Maine lawmakers last month quietly passed a non-binding resolution backing the controversial Keystone XL oil pipeline. The pipeline has become political fodder during the U.S. presidential campaign season and the Maine Senate, along partisan lines, said it was time to lend its voice to the contentious debate. Left out of the Senate debate, however, were controversial plans for a similar pipeline planned to deliver oil to ports in their very own state. And it's an election year.

For critics of U.S. President Barack Obama, the Keystone XL has come to represent the panacea for perceived problems with domestic energy policy. The current political debate over the project, proposed in 2008, has taken on mythological proportions with backers claiming it would resolve many of the economic and foreign policy problems in the United States. Behind the political furor, the company behind the pipeline, TransCanada, said it was moving forward with the domestic leg of the project, which would ease the bottleneck at the Cushing, Okla., storage hub, the main point for U.S. crude oil traded on the futures market.

In Maine, some 1,700 miles away from Cushing, Okla., Senate lawmakers bickered for close to an hour over a non-binding resolution on the Keystone XL pipeline. It passed 17-15 along partisan lines. Supporters of the measure went to so far as to say building the pipeline would do everything from securing the United States from terrorists to staving off $5 per gallon gasoline. Opponents said their counterparts were using state legislative to take a swipe at Obama, noting many of the statements made in support of the pipeline were at best misrepresented or outright false.

Earlier this year, Portland Pipeline Corp. decided it was abandoning plans to reverse the flow of an 18-inch pipeline so it would carry oil from Montreal to South Portland, Maine. A week before the Maine Senate took up the Keystone Xl measure, which holds no legal water, Larry Wilson, president of Portland's counterpart Montreal Pipeline Ltd., was saying the reversal was no longer viable "due to economic and market conditions." That means Maine lawmakers spent an hour in formal session wrangling over of Keystone XL rather than debating a similar pipeline planned through their own state.

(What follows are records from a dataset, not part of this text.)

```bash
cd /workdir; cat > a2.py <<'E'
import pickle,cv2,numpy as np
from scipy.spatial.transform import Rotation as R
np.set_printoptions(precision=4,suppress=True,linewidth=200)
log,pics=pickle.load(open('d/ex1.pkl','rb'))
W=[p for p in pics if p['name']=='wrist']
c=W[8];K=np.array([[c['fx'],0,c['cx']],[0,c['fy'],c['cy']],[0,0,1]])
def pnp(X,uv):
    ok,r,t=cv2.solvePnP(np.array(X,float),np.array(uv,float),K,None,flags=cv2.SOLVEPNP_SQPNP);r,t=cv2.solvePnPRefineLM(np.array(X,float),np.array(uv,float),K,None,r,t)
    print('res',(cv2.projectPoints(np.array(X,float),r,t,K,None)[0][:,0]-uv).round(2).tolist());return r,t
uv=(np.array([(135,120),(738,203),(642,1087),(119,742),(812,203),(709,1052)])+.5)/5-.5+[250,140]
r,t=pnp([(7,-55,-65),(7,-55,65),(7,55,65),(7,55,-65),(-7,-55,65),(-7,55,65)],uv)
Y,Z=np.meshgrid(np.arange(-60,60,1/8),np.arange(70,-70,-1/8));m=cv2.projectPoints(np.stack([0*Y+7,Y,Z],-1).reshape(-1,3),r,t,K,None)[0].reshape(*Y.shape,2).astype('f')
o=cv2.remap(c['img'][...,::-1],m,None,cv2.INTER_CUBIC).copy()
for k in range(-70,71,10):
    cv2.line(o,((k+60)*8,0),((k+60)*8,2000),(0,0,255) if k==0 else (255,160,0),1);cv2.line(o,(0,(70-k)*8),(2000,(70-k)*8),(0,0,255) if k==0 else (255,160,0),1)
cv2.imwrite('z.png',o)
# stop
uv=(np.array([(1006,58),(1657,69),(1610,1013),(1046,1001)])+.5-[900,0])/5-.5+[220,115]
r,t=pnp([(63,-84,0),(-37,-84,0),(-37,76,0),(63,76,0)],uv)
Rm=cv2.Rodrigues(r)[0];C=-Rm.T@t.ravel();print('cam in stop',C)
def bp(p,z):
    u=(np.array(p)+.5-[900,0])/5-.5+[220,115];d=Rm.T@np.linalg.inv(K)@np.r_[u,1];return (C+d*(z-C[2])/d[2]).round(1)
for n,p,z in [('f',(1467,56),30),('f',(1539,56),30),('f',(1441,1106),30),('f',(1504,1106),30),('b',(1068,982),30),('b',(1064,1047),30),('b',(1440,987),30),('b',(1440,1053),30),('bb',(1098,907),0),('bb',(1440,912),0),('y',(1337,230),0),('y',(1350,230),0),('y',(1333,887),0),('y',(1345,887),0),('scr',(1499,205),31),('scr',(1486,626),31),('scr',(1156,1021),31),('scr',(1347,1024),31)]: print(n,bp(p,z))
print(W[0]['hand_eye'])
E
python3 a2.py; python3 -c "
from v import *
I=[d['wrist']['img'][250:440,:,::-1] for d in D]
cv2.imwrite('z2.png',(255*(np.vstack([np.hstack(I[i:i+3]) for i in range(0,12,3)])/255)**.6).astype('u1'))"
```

Keystone XL won't travel through Maine. But it's an election year in Maine, where someone has to fill the seat left vacant by retiring GOP Sen. Olympia Snowe. With a few short months before the June primary, it seems most Maine voters are opting for the middle ground -- literally. Most voters, pollsters found, favor handing Snowe's long-held seat over to former Independent Gov. Angus King. With that in mind, it's time to whip out the hot-button issues from gay marriage to Keystone XL apparently. And in the age of super PACs, even King's independence is in doubt ahead of the November vote. Though nothing's certain in a political debate, it seems that when emotions, money and big oil are at stake, even Maine's heralded political pragmatism is in jeopardy.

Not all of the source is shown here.